По правде говоря, у меня никогда не было достойной куклы, хотя я страдала от этого факта, лишь соперничая с другими детьми, то есть крайне редко — по той причине, что все наши знакомства были немногочисленны и случайны. Куклы в витрине, засиженные мухами, выглядели омерзительно.
— Я думаю, мы могли бы найти подарок для Лены в магазине лучшем, чем этот, — сказала мама на своём правильном, полном достоинства английском.

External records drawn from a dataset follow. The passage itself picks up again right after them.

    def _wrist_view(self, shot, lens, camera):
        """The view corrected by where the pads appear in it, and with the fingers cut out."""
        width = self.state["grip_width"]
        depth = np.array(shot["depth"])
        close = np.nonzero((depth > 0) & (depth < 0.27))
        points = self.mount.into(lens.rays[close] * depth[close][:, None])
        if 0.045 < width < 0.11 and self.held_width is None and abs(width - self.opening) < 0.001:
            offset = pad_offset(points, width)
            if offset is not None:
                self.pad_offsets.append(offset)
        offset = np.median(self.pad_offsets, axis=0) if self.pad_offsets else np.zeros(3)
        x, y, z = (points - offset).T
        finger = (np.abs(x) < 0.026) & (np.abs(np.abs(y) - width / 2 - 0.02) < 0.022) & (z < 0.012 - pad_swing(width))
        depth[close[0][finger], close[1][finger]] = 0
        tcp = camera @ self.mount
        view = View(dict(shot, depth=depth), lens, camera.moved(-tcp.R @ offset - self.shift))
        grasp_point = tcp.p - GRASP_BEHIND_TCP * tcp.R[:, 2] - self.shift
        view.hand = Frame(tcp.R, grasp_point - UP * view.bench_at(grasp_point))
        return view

— Это было бы несправедливо, — сказал отец. — Мы в него даже не заглянули.
Низкопробность товаров подразумевала дешевизну, которая, к несчастью, всегда имела значение; впрочем, ни на одной из вещей не было видно ценника.

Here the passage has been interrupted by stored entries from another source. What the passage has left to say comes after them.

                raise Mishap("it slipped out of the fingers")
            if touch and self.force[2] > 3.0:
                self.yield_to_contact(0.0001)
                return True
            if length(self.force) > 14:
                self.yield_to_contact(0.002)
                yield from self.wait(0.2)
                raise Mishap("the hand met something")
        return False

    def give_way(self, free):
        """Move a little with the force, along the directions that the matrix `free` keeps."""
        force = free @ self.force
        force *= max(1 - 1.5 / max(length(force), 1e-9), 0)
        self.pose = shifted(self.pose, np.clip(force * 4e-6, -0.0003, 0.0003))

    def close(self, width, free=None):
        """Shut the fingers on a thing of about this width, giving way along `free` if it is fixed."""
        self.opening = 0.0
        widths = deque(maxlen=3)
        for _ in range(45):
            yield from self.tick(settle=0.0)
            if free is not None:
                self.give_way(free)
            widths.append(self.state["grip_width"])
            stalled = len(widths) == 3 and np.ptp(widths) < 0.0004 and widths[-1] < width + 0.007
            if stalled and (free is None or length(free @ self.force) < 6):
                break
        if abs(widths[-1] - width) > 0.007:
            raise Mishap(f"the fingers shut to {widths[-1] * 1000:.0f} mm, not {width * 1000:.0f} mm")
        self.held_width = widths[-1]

— Мне не нравится этот магазин, — сказала мама. — Это магазин, который уже умер.
Та царственная манера, с которой она произносила подобные вещи, была, я думаю, слишком немецкой для моего насквозь английского отца. Быть может, это, а также перспектива неожиданной экономии, заставили его проявить твёрдость.
— Нам ещё нужно обсудить подарок для Константина. Давайте войдём.
По контрасту с ослепительным шоссе, главным впечатлением внутри была темнота. Спустя несколько мгновений я начала различать и запах. Всё в магазине пропахло — и казалось, навечно — этим смешанным духом, царящим во всяком сельском универмаге, но здесь как будто окрепшим и увядшим в одно и то же время. Я до сих пор его помню.
— Не обязательно что-то покупать, — сказал отец, — но, раз мы зашли, почему бы не осмотреться?
Со времён мистера Селфриджа это суждение звучит как нечто само собой разумеющееся, но в ту пору ему только предстояло завоевать популярность. Хозяин универмага едва ли его разделял. Он был моложе, чем я себе представляла (необычная мысль для ребёнка, но я, вероятно, ожидала увидеть белобородого гнома), — однако бледен, почти лыс и весь перепачкан сажей. Помятый серый костюм и шлёпанцы довершали картину.
— Осмотритесь, дети, — сказал отец. — Не торопитесь. Не каждый день мы покупаем подарки.
Я заметила, что мама до сих пор стоит в дверях.
— Мне нужны провода, — повторил Константин.
— Сперва убедись, что здесь нет чего-нибудь поинтересней.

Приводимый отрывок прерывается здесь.